Job Seekers Have Choices

There may not be a lot of jobs available, but there are a lot of places to look for them. Most Global 500 companies operate their own careers site, and the top five job sites got more than 20 million U.S. surfers in April.
Corporations are catching on to the importance of being their own recruiters as an iLogos Research report shows that fully 94 percent of the Global 500 companies that were surveyed had their own careers site — up 3 percentage points from 2002.

The ratio has increased dramatically since 1998 when only 29 percent of the corporations surveyed had a careers site, surging to 60 percent in 1999, 79 percent in 2000, and 88 percent in 2001.

The data, gathered by iLogos during early 2003 primarily from respondents in North America, Europe, and the Asia Pacific region, reflects the growing trend of expense-cutting by bringing employee recruitment functions in-house, but despite those efforts, Nielsen//NetRatings found that more than 20 million U.S. surfers logged on to career Web sites during April 2003, with Monster way ahead of the pack.

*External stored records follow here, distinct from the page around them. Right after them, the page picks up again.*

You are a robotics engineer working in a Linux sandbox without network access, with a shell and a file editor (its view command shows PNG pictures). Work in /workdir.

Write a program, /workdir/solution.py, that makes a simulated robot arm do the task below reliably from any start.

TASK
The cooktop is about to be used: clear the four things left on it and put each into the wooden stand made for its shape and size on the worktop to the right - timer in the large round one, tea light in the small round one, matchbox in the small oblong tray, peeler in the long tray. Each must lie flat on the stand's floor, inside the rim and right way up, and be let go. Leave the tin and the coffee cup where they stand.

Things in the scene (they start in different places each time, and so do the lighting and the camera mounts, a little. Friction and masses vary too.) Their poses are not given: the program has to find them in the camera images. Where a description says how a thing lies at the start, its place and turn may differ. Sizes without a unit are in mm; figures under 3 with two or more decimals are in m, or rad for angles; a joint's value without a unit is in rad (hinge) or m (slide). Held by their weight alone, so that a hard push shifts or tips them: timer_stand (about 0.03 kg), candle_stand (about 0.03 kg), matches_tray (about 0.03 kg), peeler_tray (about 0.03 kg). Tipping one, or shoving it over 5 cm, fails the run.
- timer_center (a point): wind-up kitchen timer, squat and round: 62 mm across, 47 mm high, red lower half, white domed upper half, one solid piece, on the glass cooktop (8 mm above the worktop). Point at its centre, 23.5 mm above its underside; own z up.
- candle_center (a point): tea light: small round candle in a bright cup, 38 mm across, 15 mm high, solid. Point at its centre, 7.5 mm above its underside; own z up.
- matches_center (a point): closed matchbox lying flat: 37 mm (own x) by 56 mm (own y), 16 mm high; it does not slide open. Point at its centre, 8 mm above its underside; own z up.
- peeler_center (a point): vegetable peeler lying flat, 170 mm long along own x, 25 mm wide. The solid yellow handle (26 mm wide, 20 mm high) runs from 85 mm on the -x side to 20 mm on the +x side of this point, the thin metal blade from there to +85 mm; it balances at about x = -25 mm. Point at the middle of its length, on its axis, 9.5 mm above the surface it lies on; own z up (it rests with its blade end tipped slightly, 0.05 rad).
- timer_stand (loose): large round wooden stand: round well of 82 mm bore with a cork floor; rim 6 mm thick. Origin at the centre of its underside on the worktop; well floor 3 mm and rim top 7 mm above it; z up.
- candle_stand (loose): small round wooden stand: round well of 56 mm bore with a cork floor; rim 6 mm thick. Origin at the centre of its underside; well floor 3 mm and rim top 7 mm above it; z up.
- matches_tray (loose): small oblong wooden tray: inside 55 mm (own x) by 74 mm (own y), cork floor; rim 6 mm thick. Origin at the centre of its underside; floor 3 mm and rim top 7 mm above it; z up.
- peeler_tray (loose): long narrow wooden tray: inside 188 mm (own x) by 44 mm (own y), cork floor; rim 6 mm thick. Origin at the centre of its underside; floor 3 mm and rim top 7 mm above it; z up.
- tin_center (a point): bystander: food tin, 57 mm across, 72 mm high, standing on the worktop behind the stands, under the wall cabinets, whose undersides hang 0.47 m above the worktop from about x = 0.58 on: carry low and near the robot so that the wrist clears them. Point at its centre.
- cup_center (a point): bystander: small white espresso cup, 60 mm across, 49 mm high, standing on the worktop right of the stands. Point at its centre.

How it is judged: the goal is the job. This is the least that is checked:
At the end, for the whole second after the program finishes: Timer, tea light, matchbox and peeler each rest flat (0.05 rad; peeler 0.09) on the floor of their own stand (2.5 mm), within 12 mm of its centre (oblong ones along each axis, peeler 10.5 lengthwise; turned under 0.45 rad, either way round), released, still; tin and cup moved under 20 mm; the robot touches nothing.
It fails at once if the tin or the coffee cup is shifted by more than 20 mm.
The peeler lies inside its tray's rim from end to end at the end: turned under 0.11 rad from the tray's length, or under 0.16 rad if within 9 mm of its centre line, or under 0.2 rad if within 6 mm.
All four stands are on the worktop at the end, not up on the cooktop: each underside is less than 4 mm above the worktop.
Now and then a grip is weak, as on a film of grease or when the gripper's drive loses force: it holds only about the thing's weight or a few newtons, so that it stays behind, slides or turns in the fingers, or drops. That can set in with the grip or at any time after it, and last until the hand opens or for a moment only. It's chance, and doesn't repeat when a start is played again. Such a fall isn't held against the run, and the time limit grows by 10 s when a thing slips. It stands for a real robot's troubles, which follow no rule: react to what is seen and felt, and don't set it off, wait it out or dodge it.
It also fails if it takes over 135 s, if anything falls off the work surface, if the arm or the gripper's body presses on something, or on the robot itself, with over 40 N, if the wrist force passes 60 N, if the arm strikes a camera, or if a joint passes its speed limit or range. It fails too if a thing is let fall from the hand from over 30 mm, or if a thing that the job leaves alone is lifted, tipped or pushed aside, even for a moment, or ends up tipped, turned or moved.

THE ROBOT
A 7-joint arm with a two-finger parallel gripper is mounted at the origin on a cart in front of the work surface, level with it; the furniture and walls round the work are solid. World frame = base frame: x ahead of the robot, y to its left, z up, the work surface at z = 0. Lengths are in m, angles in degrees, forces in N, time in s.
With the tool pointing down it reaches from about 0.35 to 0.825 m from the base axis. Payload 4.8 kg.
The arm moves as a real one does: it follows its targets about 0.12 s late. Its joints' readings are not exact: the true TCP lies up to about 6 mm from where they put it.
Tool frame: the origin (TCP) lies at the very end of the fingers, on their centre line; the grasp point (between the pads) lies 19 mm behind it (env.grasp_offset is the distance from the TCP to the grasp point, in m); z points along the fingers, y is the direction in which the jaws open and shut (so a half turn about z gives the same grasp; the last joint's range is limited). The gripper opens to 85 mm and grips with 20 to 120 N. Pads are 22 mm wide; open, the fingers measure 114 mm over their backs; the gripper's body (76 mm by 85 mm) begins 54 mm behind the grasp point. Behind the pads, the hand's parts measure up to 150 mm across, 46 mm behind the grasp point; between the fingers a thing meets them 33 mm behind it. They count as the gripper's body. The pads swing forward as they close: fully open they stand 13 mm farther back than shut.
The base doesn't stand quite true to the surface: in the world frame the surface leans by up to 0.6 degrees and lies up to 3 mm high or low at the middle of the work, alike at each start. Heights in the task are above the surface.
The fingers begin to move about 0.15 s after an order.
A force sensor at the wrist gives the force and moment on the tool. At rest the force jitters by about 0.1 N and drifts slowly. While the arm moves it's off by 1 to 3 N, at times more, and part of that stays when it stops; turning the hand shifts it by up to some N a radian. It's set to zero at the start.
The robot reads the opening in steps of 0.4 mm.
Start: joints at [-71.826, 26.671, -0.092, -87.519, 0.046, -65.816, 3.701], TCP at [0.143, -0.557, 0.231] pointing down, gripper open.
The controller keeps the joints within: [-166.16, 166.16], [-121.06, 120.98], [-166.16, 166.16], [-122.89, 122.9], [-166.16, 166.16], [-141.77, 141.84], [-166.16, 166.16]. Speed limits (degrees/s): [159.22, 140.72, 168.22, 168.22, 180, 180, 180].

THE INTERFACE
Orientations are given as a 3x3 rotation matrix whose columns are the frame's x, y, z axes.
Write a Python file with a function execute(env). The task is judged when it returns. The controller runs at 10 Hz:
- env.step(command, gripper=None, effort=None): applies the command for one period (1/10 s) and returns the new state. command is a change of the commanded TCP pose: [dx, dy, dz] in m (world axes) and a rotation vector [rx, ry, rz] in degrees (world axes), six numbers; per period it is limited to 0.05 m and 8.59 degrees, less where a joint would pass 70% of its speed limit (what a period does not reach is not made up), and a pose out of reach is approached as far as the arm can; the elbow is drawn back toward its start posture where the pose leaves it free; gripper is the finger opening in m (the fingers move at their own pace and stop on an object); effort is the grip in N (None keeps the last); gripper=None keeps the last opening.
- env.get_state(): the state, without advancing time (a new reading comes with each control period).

Top Career and Development Sites,
April 2003 (U.S., Home and Work Combined)
Brand or Channel Unique Audience Time Spent
Monster.com 10,774,000 0:17:34
Yahoo! HotJobs 3,545,000 0:14:56
CareerBuilder 3,342,000 0:20:31
USAJOBS 1,270,000 0:17:12
AOL Careers & Work 1,120,000 0:08:34
Source: Nielsen//NetRatings

Of those visiting the career and development sites, 19 percent are professionals, 26 percent are executives or managers, and 26 percent are technical workers. Full time students and blue collar workers are the smallest segments (5 percent and 7 percent respectively) of online job searchers.

"Totaling more than 10 million online, the blue collar labor force has typically used more traditional channels when searching for employment. Their sheer size online represents a substantial growth opportunity for career sites looking to expand their existing user base," said Patrick Thomas, senior Internet analyst, Nielsen//NetRatings.

Top Occupations Within the Career
and Development Category, April 2003
(U.S., Home and Work Combined)
Occupation Unique Audience Active Reach
Professional 3,199,000 19%
Executive or Managerial 2,819,000 26%
Technical 2,030,000 26%
Clerical or Administrative 1,699,000 18%
Full Time Student 1,257,000 5%
Self-Employed 1,106,000 14%
Sales 1,044,000 19%
Education 876,000 12%
Craftsman, Factory Operator
or Laborer, Service Worker
765,000 7%
Other 734,000 21%
Source: Nielsen//NetRatings

According to findings from a New York Times Job Market survey, sales people are the most likely career site surfers, with 52 percent of hiring managers reporting a high employee turnover rate in a typical year.

Job Functions and the Percentage
of Hiring Managers Reporting
High Turnover
Sales 52%
Technical 32%
Finance/Accounting 5%
Human Resources 5%
Source: New York Times Job Market

Hiring managers also report that employees in senior management or executive-level positions stay with their organizations an average of 13 years, while employees in entry-level positions stay an average of four years.